Hightower served two terms as Texas Agriculture Commissioner from 1983 to 1991 and became well known as a leading Texas progressive voice. Under his direction, progress was made for the environment, protection for farmworkers, and marketing for Texas farm products. Hightower was responsible for Texas being the first state to set organic food standards.

He and his team at the Texas Department of Agriculture put a task force together that included Whole Foods, Kroger and a broad-based consumer group. Hightower says, “We worked with the local community to re-establish farmers’ markets in the state.” To market the state’s farm products, they created Taste of Texas. They also encouraged development of alternative crops such as wildflowers and berries for wine.

In his second term as agriculture commissioner, Hightower promulgated the most comprehensive pesticide regulations in the country. “This created a furor led by chemical lobbyists,” Hightower says. Karl Rove, political advisor, known for his influence as senior advisor to President George W. Bush, recruited Perry to run as a Republican against Hightower. “Rove ran ads of me with a flag burner in East Texas and me with Jesse Jackson.” Perry won the election. Hightower says these ads, run in the most conservative region of the state, are what beat him.

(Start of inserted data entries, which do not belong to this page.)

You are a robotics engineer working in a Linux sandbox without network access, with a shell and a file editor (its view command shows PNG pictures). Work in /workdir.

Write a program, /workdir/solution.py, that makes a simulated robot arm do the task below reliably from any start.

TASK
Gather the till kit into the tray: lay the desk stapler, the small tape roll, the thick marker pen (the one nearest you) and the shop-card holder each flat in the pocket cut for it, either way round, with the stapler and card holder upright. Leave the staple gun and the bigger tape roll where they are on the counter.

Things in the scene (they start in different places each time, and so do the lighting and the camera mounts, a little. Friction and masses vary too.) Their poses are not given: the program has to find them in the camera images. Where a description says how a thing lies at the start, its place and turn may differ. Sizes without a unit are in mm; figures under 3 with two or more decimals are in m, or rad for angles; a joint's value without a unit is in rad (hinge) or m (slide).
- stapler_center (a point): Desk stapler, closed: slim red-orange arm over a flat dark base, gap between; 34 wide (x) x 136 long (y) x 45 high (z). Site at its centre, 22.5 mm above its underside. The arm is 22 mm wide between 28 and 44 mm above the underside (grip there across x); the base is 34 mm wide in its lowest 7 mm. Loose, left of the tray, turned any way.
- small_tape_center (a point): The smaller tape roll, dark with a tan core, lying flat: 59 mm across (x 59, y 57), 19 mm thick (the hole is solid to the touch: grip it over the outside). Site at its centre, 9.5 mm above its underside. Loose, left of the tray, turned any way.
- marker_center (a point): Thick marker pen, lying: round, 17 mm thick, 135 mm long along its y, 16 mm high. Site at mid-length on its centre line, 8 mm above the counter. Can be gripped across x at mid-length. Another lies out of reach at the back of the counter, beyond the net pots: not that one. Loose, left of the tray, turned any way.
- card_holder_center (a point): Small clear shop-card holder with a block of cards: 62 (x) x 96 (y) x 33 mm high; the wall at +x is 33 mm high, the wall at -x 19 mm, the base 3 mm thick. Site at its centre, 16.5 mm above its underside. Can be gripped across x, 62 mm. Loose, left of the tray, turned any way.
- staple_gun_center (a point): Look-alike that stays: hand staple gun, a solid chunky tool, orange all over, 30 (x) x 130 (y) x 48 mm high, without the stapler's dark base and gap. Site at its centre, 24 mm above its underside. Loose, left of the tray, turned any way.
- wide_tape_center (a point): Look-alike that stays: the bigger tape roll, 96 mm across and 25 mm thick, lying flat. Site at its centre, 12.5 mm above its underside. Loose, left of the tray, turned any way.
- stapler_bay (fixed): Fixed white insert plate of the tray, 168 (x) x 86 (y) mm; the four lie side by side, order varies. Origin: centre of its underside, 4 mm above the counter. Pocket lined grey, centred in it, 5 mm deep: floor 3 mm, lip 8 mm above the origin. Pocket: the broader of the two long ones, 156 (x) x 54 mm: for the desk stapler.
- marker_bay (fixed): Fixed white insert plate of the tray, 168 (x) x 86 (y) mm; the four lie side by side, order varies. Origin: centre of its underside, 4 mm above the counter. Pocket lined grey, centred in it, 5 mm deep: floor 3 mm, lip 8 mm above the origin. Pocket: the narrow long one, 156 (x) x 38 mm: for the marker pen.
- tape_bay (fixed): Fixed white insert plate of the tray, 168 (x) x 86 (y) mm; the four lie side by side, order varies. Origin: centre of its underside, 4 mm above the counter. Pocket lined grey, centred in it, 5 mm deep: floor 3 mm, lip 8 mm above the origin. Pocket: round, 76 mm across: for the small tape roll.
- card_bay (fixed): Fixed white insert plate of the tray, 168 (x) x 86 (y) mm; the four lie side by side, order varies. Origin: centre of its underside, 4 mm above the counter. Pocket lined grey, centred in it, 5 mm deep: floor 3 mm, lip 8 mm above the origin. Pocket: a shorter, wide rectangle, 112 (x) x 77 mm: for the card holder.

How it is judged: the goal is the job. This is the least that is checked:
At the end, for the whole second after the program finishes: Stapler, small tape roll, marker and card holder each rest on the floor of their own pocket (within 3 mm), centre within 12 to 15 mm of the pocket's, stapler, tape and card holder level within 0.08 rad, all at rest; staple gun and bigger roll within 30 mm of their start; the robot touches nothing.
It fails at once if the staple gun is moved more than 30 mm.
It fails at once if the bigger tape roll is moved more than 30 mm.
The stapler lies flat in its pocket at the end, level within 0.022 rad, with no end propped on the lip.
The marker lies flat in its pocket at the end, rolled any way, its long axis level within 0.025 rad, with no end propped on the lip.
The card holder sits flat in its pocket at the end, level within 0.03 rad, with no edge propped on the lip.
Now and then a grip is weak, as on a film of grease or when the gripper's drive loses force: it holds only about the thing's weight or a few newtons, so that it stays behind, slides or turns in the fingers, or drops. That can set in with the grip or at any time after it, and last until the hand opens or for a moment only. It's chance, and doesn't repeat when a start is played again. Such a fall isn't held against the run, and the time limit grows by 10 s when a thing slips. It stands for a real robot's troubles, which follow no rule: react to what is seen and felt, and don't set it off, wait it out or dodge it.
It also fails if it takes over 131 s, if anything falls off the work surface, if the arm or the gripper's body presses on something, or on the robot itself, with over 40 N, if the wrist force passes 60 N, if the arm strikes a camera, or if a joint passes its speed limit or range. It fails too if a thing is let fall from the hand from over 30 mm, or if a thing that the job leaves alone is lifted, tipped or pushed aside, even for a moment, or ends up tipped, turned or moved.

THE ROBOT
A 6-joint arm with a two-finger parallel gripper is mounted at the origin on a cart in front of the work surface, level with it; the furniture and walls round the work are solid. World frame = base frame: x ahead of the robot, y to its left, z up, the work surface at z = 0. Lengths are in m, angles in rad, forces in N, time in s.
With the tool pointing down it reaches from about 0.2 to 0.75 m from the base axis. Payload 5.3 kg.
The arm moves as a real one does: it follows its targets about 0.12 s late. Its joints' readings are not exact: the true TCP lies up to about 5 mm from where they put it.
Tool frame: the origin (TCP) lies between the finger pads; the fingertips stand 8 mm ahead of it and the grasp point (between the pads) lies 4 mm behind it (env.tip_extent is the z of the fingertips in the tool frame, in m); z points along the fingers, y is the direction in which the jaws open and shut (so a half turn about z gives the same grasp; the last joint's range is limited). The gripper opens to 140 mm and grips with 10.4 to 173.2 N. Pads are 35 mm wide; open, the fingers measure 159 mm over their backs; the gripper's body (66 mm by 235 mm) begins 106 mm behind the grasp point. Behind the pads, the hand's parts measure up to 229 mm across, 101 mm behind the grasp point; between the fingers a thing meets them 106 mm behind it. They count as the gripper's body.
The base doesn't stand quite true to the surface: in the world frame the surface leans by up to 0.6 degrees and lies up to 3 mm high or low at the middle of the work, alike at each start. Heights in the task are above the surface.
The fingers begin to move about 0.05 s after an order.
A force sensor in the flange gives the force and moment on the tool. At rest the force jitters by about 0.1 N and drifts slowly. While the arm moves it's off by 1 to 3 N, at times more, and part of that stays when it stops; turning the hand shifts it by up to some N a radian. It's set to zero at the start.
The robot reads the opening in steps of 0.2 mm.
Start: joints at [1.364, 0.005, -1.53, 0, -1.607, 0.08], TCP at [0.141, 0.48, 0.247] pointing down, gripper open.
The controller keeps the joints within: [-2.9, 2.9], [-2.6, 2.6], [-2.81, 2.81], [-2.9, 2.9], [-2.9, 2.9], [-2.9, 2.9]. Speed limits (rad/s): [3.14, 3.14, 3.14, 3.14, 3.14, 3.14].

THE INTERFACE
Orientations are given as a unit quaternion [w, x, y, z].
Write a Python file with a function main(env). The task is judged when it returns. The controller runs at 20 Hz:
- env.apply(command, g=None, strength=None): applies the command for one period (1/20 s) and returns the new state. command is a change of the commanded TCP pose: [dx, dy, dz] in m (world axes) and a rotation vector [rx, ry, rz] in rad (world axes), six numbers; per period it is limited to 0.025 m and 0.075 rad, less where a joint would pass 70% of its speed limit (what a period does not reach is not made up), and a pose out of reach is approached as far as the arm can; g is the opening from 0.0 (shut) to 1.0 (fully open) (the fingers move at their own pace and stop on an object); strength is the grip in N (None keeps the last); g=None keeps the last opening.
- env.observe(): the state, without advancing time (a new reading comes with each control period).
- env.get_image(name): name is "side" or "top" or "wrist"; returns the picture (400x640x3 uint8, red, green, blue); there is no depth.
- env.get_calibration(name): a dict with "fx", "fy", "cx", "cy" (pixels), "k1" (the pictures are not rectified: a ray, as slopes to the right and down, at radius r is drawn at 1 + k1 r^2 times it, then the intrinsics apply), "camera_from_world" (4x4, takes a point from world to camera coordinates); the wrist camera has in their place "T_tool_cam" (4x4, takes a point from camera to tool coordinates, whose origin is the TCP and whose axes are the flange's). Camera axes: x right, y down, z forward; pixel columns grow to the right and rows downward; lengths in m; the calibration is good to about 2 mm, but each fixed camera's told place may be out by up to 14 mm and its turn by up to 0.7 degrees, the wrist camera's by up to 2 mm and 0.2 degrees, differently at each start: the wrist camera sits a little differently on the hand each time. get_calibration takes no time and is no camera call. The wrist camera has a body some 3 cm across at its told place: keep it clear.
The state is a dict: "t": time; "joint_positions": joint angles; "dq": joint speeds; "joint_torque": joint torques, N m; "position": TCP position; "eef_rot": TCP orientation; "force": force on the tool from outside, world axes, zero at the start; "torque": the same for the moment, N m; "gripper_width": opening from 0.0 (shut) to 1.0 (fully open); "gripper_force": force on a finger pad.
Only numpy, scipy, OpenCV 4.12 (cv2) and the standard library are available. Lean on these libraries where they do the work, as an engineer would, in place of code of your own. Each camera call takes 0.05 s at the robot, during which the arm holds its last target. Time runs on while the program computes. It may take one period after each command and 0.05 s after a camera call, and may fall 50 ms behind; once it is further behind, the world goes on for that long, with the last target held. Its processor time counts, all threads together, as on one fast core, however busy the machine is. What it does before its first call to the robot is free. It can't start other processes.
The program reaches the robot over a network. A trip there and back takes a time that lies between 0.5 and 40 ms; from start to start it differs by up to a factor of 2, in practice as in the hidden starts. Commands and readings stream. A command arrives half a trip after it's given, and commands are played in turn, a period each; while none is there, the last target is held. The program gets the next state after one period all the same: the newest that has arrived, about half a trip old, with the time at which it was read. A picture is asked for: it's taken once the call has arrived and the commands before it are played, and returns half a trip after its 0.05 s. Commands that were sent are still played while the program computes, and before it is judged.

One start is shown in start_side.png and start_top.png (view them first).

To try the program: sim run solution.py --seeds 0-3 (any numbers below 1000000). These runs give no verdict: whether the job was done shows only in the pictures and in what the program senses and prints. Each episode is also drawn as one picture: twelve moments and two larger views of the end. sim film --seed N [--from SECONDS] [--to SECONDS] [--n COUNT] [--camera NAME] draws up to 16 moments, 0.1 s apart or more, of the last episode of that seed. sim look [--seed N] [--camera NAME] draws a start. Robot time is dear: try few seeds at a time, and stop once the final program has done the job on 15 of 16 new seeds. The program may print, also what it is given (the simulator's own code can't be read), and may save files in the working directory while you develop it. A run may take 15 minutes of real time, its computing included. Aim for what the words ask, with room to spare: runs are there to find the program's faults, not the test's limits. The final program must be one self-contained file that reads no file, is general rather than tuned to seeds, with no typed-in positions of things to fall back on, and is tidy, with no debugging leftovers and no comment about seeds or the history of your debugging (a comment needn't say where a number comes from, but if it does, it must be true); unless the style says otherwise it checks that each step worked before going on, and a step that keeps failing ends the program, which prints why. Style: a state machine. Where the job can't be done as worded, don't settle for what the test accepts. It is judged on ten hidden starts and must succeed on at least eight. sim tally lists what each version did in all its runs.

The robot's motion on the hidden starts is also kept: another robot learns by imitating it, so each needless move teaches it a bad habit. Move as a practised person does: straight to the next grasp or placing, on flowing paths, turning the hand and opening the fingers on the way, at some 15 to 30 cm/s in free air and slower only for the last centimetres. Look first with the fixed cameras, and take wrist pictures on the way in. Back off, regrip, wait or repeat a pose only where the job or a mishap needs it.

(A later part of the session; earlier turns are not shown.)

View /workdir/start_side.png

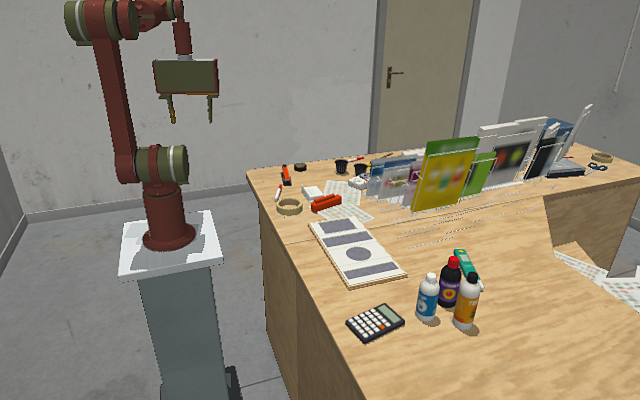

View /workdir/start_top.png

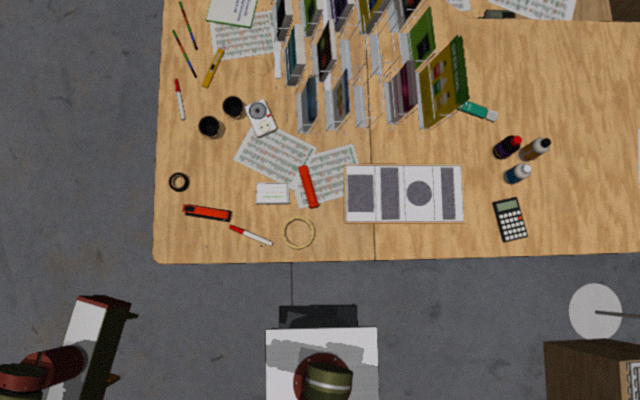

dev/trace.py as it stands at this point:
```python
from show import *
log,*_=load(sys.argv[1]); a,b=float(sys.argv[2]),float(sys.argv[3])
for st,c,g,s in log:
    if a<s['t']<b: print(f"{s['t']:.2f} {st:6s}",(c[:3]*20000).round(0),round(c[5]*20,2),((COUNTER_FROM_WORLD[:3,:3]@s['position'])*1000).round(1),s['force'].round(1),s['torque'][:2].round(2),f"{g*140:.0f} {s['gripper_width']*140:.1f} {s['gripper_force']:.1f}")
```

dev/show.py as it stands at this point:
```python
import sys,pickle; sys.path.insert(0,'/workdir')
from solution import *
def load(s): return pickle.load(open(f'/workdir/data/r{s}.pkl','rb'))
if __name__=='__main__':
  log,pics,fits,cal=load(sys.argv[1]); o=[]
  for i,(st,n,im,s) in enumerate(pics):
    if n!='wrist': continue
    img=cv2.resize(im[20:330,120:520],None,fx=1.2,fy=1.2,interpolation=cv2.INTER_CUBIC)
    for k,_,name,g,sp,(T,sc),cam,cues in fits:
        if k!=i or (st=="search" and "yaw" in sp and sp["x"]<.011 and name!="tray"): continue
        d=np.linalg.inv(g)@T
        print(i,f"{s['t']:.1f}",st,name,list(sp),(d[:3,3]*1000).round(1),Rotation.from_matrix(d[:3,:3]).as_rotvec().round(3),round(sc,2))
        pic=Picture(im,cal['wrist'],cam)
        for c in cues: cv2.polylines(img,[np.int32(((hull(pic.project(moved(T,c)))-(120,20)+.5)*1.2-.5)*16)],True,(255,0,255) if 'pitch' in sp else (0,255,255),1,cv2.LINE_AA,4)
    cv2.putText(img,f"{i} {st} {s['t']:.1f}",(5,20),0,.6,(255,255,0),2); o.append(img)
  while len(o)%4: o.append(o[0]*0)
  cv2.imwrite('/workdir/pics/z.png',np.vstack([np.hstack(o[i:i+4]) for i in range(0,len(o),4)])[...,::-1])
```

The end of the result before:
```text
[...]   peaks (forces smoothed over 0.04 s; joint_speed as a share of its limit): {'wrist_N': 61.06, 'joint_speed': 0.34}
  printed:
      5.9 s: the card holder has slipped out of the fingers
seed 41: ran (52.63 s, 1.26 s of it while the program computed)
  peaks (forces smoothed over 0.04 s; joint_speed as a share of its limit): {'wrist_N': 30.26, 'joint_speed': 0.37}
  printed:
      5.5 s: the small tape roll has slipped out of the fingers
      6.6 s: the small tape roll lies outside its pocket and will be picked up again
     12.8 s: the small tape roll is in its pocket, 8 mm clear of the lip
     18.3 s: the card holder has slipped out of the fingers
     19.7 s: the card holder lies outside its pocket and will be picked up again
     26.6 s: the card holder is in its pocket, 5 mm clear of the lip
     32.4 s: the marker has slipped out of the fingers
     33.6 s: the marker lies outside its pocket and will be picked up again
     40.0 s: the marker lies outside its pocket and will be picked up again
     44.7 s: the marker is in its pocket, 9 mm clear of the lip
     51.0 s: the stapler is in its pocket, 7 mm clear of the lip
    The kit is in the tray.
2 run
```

The changes that Hightower enacted while serving as agriculture commissioner remained in tact after he left the office. “I had established what I wanted to establish,” Hightower says. “So much of what we had done was entrenched in the private sector that they couldn’t undo what had been done.”

Hightower says he is “mad as hell about corporate power and what it has done to our country - forestalling the historic potential this country has as an innovative nation with untold natural resource at our disposal; leadership potential around the world - sullied with wars and climate change.”

But he also is hopeful. “Rachel Carson would be astonished to see how far we have come,” Hightower says. “Overwhelmingly the public is on our side. People want clean air, water, fuel and a balanced climate.”

According to Hightower, what this country really needs is leadership. “I don’t fear for the progressive movement; I fear we don’t have leaders,” he says. “The Occupy Wall Street kids may be our leaders.”